Sangatta News – Pemerintah Kabupaten Kutai Timur (Pemkab Kutim) terus menggenjot potensi investasi daerah dengan memperkuat kepatuhan pelaku usaha serta memperluas aksesibilitas infrastruktur transportasi. Salah satu terobosan strategisnya adalah pembukaan rute penerbangan umum di Bandara Tanjung Bara.

Hal tersebut ditegaskan oleh Bupati Kutai Timur, Ardiansyah Sulaiman, saat membuka Sosialisasi Laporan Kegiatan Penanaman Modal (LKPM) bagi pelaku Usaha Mikro Kecil (UMK) dan non-UMK di Hotel Royal Victoria, Sangatta, Senin (20/7/2026).

Ardiansyah mengungkapkan, mulai pekan ini Bandara Tanjung Bara resmi melayani penumpang umum untuk rute Tanjung Bara–Balikpapan. Layanan ini terwujud berkat kolaborasi antara Pemkab Kutim melalui Dinas Perhubungan dengan PT Kaltim Prima Coal (KPC).

“Akses transportasi udara yang semakin terbuka akan mempermudah mobilitas masyarakat dan pelaku usaha. Ini menjadi faktor penting dalam meningkatkan minat investor masuk ke Kutai Timur,” ujar Ardiansyah.

Tak berhenti di situ, PT KPC bersama sejumlah perguruan tinggi terkemuka seperti ITB, UI, dan UGM kini tengah melakukan kajian untuk pengembangan infrastruktur bandara. Rencana tersebut mencakup perpanjangan serta pelebaran runway dan pengembangan terminal agar mampu menampung pesawat berkapasitas 30 hingga 40 penumpang, sekaligus membuka peluang rute-rute baru di masa depan.

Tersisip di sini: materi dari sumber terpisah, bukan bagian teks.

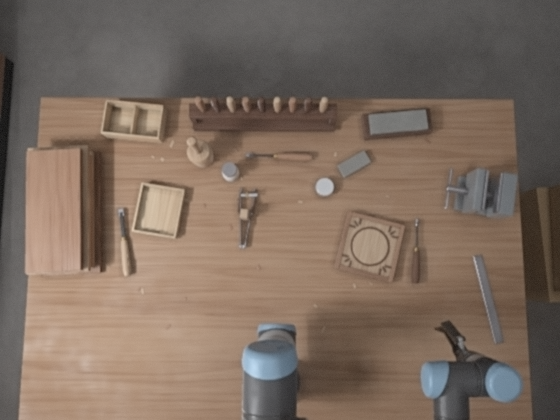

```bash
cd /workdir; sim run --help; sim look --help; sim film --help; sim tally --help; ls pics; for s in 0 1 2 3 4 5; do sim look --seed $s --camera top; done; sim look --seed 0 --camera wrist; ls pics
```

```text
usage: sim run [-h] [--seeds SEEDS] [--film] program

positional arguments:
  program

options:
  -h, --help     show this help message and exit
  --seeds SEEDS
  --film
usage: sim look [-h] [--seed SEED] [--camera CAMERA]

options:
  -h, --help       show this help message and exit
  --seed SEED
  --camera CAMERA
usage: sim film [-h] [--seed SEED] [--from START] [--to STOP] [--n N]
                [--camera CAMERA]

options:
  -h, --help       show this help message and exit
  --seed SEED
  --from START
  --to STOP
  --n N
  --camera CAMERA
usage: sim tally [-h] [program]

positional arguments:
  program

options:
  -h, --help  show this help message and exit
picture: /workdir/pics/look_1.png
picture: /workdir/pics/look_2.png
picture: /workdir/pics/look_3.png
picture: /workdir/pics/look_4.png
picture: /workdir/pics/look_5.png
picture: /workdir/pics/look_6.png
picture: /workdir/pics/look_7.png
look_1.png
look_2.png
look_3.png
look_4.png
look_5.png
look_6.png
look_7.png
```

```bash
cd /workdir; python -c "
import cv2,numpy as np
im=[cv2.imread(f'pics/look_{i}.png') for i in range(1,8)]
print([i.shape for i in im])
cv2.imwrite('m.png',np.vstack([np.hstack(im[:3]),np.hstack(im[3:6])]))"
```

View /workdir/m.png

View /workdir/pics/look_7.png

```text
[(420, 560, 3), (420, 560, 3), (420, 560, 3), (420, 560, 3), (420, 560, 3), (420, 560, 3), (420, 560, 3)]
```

Terkait penyelenggaraan sosialisasi, Ardiansyah menekankan bahwa penyampaian LKPM secara tepat waktu dan akurat melalui sistem Online Single Submission (OSS) merupakan kewajiban vital. Data investasi yang valid menjadi rujukan utama pemerintah dalam memetakan perkembangan ekonomi serta merumuskan kebijakan yang pro-dunia usaha.

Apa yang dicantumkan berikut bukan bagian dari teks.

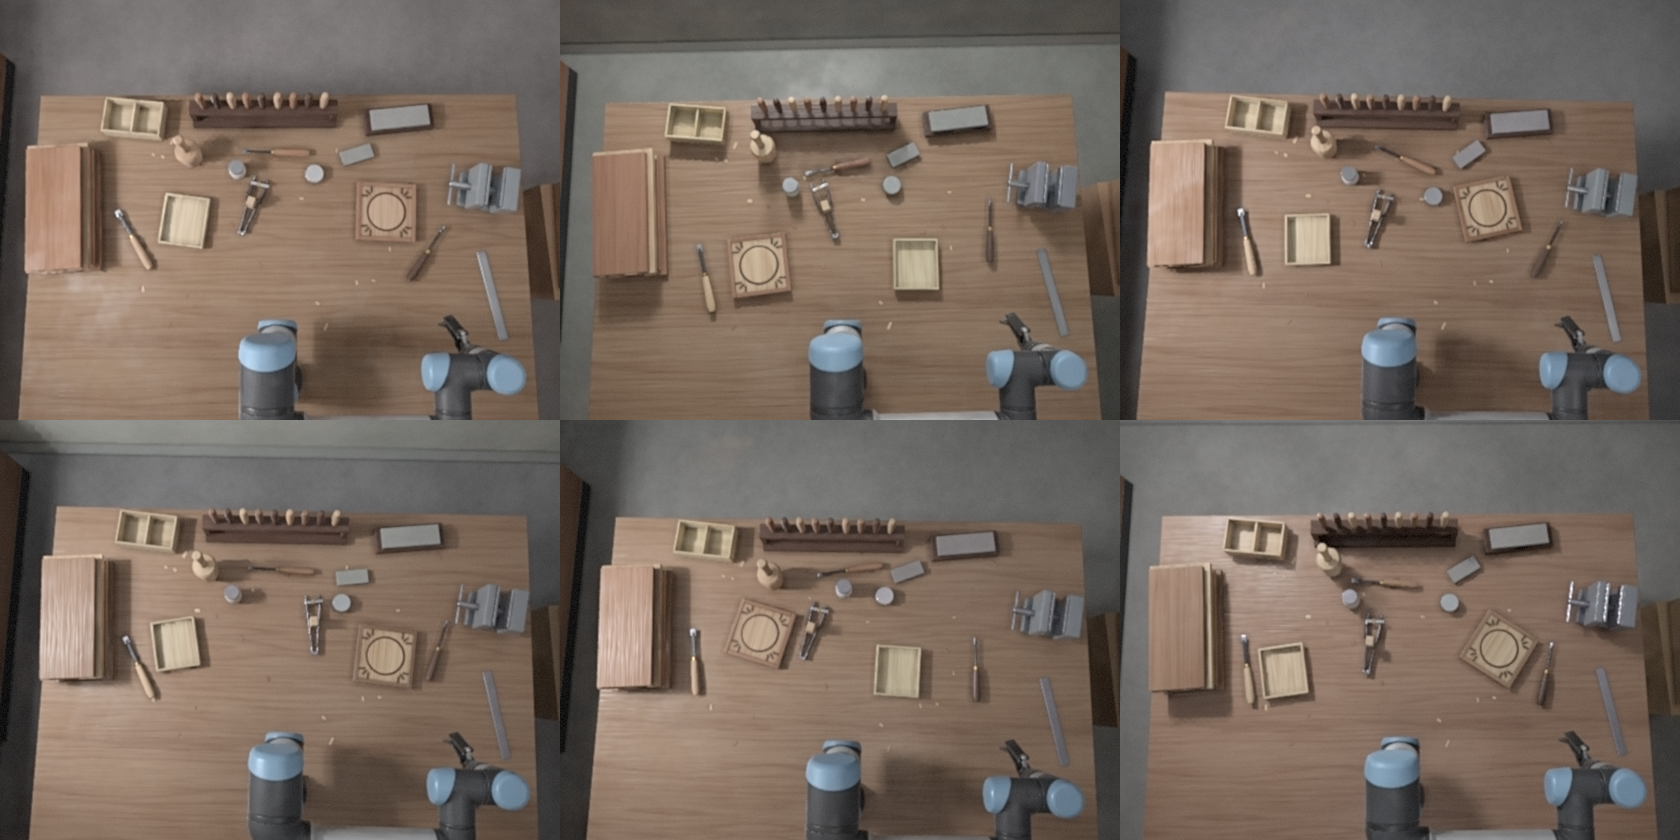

“LKPM bukan sekadar kewajiban administrasi. Data tersebut dasar bagi pemerintah untuk menyusun kebijakan pembangunan dan memberikan pelayanan terbaik bagi pelaku usaha,” tegasnya.

Dalam kesempatan itu, Bupati juga menyoroti struktur Produk Domestik Regional Bruto (PDRB) Kutim yang saat ini masih didominasi sektor migas dan batu bara hingga 70 persen. Pemkab Kutim berkomitmen mendorong diversifikasi ekonomi ke sektor non-tambang agar pertumbuhan ekonomi berkeadilan dan berdampak langsung pada masyarakat.

Beberapa sektor prioritas yang dipacu antara lain industri pengolahan kakao, olahan nanas, kuliner, industri kreatif, hingga hilirisasi sektor perikanan pesisir. Selain itu, pengoperasian Pelabuhan Kenyamukan juga diproyeksikan menjadi simpul baru pertumbuhan logistik daerah.

Guna mendukung kemandirian UMKM lokal, Pemkab Kutim juga menyuntikkan permodalan hingga Rp100 miliar ke Bank Kutim (BPR Kutim) yang dinilai memiliki tingkat kesehatan finansial sangat baik di Kaltim.

“Masyarakat Kutim tidak boleh hanya jadi penonton di tengah derasnya investasi. Melalui kepatuhan regulasi, data yang akurat, serta konektivitas infrastruktur yang makin mantap, kita optimistis investasi di Kutim makin berkualitas dan menghadirkan kesejahteraan nyata,” tambah Ardiansyah.